Attaque du convoi de Fayçal Karamé. Tripoli, encore et toujours


L’attaque perpétrée contre le convoi du ministre de la Jeunesse et des Sports, Fayçal Karamé, a fait craindre une résurgence de la violence à Tripoli. Car, derrière cette tentative d’assassinat, c’est bel et bien la déstabilisation de la grande ville du Nord qui est encore une fois en jeu.

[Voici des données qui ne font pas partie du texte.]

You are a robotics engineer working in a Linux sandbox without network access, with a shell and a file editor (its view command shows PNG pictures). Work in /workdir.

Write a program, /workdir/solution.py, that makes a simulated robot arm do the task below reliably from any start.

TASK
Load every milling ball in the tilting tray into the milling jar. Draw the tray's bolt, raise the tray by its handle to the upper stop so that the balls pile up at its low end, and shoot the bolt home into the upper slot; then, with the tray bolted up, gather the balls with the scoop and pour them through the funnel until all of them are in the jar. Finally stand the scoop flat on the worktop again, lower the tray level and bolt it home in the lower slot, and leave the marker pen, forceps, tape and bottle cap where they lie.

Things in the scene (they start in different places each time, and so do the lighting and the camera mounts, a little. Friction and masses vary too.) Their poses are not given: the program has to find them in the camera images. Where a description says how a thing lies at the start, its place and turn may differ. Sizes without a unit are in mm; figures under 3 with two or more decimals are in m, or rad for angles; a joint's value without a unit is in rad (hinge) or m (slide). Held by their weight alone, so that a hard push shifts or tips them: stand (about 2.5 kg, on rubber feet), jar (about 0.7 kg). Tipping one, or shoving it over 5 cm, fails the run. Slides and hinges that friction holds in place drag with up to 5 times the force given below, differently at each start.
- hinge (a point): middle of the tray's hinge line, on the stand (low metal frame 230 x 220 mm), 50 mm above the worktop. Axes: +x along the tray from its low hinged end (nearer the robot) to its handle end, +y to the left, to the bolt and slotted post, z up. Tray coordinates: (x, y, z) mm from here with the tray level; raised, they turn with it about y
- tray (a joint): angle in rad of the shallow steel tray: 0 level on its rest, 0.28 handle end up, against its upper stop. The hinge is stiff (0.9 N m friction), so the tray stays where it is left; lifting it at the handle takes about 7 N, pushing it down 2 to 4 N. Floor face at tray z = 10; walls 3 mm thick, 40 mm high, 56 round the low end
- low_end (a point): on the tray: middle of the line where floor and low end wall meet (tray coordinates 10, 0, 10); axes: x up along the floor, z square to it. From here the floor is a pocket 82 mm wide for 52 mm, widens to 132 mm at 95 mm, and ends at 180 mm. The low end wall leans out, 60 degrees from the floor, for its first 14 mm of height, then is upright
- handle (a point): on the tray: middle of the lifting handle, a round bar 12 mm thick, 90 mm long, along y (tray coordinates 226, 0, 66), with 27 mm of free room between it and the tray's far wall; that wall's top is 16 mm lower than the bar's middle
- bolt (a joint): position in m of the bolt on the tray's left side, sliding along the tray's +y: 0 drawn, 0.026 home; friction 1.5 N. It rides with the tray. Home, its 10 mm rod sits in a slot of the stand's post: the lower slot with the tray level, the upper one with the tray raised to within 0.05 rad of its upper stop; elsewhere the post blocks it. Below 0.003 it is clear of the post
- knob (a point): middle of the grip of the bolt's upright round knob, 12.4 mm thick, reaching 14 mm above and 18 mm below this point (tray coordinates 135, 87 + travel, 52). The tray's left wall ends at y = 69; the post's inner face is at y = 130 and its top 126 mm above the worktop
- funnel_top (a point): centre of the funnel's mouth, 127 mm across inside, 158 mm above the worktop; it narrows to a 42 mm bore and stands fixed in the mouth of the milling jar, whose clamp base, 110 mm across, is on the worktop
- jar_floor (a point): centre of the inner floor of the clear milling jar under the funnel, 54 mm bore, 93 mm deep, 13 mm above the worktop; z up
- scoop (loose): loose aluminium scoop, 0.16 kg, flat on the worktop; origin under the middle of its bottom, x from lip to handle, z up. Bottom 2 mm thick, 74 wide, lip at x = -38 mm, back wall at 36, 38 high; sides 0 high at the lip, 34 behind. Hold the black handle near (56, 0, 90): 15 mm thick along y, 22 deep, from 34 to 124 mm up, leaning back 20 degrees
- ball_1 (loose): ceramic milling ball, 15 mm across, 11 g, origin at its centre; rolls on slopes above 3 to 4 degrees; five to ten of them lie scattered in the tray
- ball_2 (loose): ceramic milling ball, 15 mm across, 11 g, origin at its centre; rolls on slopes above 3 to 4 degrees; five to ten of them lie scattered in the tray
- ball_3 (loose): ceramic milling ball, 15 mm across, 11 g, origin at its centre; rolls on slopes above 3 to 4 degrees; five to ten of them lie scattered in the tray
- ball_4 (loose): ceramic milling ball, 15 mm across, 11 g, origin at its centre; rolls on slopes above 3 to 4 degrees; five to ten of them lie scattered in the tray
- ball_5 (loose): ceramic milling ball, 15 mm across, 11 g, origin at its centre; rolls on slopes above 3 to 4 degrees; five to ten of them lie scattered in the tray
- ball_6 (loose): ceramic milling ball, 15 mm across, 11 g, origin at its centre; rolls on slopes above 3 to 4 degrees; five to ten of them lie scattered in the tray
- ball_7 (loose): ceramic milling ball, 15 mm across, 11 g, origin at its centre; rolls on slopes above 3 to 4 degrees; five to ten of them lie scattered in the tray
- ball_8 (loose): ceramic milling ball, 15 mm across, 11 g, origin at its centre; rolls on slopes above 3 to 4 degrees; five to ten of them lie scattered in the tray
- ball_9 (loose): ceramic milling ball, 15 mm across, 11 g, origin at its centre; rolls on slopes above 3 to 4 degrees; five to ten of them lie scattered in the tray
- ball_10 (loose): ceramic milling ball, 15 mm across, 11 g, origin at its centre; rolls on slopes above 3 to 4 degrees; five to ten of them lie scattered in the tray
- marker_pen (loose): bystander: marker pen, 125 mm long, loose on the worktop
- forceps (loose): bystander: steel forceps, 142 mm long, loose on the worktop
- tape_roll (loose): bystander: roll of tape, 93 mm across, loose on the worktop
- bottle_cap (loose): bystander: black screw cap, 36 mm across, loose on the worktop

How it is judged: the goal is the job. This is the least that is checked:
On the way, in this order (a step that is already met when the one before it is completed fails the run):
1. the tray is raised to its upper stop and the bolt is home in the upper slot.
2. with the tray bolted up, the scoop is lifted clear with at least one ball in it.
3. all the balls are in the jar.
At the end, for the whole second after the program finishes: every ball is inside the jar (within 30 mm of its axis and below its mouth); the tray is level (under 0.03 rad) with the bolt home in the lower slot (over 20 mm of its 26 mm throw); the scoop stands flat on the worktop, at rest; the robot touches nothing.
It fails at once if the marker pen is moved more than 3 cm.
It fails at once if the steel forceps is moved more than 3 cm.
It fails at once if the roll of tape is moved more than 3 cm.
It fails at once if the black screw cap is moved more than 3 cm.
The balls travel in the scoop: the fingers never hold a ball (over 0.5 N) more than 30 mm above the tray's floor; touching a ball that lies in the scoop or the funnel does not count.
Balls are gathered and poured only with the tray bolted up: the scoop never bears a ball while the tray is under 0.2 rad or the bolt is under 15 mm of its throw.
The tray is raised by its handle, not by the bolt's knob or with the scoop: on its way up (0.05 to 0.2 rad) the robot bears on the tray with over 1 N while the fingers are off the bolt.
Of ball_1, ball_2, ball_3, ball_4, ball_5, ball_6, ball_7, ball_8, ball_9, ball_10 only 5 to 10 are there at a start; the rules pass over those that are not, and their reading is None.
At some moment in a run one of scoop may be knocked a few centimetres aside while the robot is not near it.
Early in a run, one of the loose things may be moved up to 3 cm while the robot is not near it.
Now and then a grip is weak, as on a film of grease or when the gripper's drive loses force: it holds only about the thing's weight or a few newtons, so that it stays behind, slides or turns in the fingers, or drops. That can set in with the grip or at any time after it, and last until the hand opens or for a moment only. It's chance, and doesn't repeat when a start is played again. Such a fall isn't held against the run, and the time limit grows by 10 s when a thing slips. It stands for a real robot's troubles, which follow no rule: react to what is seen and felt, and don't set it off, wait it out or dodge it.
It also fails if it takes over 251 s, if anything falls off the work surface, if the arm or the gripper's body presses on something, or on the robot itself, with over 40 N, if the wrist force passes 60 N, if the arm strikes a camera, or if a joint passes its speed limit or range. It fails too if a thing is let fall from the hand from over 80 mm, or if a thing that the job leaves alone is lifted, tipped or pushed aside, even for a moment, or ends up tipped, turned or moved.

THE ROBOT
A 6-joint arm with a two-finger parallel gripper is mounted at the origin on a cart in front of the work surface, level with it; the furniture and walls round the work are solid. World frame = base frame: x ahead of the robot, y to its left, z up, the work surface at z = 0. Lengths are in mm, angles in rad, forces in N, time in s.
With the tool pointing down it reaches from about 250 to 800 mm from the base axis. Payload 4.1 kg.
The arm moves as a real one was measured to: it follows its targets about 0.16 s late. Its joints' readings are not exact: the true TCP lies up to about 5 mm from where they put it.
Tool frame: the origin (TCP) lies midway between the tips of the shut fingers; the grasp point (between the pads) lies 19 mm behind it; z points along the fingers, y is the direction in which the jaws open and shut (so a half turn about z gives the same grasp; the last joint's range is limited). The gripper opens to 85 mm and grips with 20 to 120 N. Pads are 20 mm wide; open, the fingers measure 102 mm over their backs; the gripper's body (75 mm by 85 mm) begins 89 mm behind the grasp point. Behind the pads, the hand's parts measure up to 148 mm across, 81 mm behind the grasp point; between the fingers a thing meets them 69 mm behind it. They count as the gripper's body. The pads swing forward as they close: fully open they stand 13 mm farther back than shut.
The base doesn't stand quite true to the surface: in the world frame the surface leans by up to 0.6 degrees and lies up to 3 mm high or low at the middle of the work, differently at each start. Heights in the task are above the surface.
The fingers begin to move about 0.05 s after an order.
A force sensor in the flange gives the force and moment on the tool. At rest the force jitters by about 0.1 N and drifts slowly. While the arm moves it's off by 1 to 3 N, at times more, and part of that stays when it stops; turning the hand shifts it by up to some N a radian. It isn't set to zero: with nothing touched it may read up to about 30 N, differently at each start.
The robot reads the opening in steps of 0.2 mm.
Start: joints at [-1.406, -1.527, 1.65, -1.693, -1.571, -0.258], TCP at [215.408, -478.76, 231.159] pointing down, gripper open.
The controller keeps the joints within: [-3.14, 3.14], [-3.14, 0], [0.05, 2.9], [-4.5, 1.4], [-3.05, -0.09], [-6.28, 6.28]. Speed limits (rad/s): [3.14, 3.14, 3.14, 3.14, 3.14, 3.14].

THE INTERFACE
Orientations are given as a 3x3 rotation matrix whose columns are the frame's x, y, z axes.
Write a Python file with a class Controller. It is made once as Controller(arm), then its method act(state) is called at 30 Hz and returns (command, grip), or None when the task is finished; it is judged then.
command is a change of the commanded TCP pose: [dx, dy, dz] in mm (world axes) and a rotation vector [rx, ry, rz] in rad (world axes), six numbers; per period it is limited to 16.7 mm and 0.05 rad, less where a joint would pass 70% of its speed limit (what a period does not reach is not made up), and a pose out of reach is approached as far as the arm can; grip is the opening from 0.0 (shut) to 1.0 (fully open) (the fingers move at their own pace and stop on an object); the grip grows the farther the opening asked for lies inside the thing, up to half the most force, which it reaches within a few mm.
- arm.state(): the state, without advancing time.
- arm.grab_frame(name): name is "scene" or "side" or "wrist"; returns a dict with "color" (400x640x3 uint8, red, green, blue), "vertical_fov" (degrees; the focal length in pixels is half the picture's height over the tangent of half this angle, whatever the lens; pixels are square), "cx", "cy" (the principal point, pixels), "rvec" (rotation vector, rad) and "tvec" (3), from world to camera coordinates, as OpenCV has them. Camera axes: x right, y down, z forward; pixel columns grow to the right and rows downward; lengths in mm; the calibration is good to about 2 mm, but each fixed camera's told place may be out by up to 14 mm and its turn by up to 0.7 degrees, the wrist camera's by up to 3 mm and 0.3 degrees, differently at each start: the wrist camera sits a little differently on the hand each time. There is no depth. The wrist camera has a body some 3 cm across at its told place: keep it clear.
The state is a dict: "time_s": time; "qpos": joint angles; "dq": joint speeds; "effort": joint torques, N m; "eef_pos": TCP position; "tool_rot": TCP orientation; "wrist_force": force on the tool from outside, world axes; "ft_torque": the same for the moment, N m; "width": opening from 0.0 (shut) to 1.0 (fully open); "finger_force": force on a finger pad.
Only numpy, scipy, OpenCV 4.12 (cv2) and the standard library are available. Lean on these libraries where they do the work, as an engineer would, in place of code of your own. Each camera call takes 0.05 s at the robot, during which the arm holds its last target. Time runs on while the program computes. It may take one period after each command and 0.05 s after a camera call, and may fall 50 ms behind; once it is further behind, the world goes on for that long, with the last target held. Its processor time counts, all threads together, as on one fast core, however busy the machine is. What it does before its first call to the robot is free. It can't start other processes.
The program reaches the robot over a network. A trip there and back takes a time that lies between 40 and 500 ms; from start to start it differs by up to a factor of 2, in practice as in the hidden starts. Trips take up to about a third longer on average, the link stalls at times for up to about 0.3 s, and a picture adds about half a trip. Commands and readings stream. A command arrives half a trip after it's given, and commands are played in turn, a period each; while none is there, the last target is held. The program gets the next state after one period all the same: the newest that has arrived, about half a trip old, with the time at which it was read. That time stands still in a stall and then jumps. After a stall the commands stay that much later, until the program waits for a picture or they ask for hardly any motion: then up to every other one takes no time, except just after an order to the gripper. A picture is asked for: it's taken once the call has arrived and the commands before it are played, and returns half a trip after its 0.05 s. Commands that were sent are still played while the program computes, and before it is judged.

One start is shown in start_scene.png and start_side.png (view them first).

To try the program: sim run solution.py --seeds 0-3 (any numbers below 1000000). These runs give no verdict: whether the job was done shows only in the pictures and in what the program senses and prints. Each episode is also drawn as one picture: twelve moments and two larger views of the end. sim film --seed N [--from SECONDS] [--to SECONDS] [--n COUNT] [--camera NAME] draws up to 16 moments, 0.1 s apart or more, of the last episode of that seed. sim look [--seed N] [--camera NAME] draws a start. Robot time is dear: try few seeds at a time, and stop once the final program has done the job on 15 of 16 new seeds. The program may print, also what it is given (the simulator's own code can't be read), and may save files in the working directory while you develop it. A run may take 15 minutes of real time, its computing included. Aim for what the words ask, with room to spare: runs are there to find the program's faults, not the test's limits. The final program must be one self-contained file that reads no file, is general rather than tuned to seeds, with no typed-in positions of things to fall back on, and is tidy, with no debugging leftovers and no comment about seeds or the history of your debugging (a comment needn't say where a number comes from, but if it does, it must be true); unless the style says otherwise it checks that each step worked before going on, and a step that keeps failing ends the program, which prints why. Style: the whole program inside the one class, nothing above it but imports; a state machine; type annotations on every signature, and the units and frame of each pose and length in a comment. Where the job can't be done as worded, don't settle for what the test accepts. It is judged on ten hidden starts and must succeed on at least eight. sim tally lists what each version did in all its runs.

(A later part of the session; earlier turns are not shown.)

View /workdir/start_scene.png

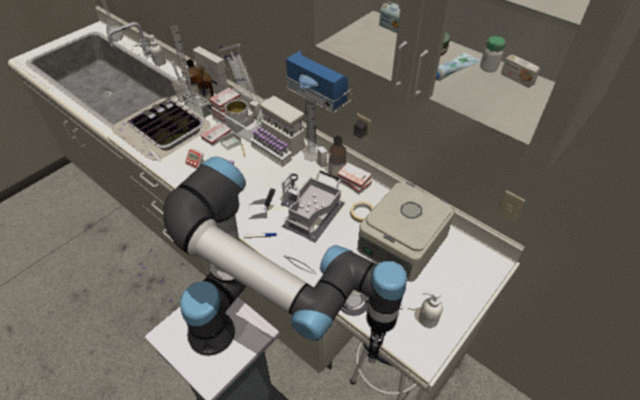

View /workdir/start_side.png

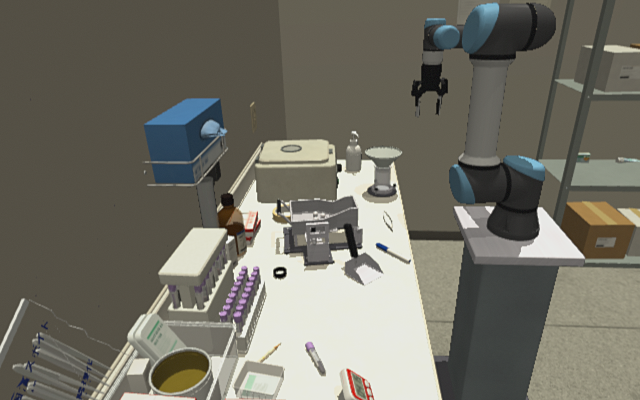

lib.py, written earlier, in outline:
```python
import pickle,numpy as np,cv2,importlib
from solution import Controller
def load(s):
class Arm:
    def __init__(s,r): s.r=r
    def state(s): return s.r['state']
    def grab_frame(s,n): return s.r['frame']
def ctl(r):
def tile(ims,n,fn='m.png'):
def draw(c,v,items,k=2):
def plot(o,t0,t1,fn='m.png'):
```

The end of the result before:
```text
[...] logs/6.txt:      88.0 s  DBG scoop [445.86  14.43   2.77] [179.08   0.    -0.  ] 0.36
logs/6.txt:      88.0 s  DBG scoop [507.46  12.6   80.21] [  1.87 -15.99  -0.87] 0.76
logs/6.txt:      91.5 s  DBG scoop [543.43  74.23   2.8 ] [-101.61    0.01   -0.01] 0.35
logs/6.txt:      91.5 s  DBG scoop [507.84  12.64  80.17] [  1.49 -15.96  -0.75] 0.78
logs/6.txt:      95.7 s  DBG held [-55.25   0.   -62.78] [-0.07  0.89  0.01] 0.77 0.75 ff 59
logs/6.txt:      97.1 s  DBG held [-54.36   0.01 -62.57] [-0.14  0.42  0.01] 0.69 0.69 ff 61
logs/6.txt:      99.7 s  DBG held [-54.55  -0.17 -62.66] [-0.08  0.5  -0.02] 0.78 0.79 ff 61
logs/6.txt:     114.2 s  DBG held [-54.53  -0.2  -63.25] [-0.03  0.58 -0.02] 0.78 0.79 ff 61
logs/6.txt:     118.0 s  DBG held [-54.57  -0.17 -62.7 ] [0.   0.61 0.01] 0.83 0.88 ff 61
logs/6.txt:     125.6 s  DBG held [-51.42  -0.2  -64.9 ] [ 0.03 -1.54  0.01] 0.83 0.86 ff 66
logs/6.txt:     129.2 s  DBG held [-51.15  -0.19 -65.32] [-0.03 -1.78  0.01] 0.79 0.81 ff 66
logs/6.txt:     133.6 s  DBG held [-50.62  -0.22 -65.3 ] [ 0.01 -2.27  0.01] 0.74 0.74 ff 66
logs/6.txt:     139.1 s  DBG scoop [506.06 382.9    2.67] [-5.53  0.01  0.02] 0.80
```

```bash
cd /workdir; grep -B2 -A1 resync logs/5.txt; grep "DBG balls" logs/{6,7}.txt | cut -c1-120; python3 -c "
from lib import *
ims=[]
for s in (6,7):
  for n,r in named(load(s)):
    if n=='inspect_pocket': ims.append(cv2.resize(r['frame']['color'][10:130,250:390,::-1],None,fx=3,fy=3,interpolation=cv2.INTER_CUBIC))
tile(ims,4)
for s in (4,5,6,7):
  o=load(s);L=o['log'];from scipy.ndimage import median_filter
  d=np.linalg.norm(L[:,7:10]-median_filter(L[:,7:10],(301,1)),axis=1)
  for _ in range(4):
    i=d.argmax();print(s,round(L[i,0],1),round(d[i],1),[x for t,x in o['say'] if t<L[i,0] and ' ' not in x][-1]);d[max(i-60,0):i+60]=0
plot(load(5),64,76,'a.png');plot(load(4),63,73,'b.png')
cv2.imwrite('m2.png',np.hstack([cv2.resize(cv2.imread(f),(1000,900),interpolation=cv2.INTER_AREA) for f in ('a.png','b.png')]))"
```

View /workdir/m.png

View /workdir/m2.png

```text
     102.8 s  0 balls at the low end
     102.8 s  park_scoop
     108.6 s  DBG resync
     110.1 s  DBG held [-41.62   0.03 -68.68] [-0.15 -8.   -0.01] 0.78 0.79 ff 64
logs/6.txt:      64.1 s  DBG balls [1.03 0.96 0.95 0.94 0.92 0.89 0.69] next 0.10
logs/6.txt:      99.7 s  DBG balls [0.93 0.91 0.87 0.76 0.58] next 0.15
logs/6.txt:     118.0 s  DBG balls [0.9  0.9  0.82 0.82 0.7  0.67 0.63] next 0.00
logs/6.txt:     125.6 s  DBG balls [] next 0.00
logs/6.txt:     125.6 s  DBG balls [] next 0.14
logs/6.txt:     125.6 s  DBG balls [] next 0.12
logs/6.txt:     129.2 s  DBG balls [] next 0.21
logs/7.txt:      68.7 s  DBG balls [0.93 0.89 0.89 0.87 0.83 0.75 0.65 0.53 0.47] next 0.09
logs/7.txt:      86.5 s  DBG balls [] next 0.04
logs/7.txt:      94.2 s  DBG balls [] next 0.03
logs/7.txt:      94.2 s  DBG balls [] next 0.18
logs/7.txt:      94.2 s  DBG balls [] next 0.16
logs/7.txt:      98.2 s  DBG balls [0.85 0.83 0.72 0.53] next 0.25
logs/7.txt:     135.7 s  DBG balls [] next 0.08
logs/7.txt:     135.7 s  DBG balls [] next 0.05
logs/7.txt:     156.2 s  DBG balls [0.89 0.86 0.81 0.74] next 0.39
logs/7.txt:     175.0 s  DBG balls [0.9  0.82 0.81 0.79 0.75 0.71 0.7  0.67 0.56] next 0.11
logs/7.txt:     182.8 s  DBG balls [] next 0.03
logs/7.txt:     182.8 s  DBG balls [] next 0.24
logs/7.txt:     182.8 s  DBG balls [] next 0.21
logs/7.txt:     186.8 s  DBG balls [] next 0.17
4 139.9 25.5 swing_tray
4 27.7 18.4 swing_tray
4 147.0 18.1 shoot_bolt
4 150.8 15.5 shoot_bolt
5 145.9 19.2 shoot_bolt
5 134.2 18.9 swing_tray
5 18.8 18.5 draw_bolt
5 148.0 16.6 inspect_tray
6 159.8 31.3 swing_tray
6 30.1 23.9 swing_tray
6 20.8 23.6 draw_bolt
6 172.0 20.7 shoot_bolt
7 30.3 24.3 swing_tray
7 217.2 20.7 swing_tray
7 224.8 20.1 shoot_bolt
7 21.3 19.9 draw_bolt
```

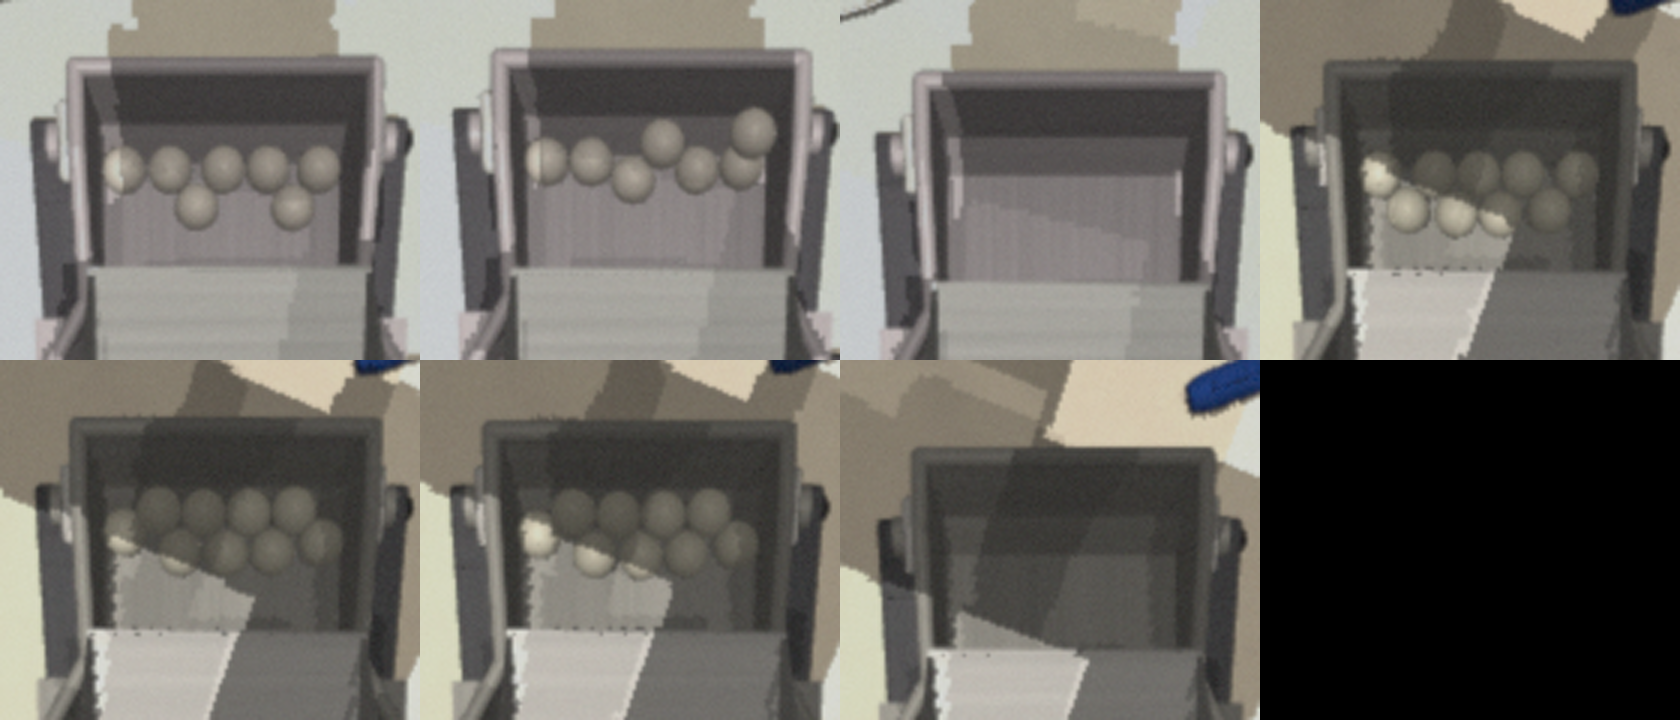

Les photos parlent d’elles-mêmes. Quand on voit l’état du tout-terrain Nissan visé par une grenade, on comprend que le jeune ministre de la Jeunesse et des Sports, Fayçal Karamé, l’a échappé belle. En ce vendredi 18 janvier, le ministre prend la route de Tripoli, dans une voiture, accompagné d’un convoi comme d’habitude. Parvenu en ville, le convoi est la cible de tirs et d’un jet de grenade, alors que les voitures se dirigent vers une mosquée, où le ministre se rend pour prier. Sur la route Azmi, des tirs en provenance d’individus encore non identifiés, ciblent les véhicules du convoi. Sur la route se tient alors un sit-in de soutien à des détenus islamistes. Une grenade est lancée contre un 4×4 Nissan qui prend feu. Bilan de l’attaque surprise, onze blessés, dont cinq gardes du corps de Fayçal Karamé. Le ministre, lui, n’est pas touché. Il parvient à se rendre directement à la résidence de son père, le président Omar Karamé où il explique avoir échappé à un jeune homme qui le braquait avec son revolver.
Malgré la violence de l’attaque, Fayçal Karamé ne pense pas en être la cible privilégiée. Selon lui, les auteurs des tirs «ne savaient pas que je passerai par là».
Loin de vouloir attiser le feu qui couve sous la cendre, le ministre joue l’apaisement, appelant ses partisans à la retenue. Dans sa conférence de presse, Fayçal Karamé souligne qu’à travers sa personne «c’est la ville de Tripoli et sa stabilité qui sont en premier et dernier lieu visées par cet incident». Il estime même que la capitale du Nord «a échappé à une véritable discorde». Visiblement soucieux de calmer le jeu, le fils de Omar Karamé martèle: «Nous ne nous laisserons pas entraîner dans une guerre civile à Tripoli». Devant la caméra de la chaîne OTV, il poursuit en disant «Je ne peux accuser personne pour l’instant, notre famille a offert un martyr pour le Liban et le fera encore».
Faisant écho à son fils, le père, l’ancien Premier ministre Omar Karamé, prend soin de n’accuser personne, préférant attendre les résultats de l’enquête. Mardi, le ministre de l’Intérieur Marwan Charbel faisait état de l’arrestation d’un individu dans le cadre de l’enquête.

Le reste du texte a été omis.